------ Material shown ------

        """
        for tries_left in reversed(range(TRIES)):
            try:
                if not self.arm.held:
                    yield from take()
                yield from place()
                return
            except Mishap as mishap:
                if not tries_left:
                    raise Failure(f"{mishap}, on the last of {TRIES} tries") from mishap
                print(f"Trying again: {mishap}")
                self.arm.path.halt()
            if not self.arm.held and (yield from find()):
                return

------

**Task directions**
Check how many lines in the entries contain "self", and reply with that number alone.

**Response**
3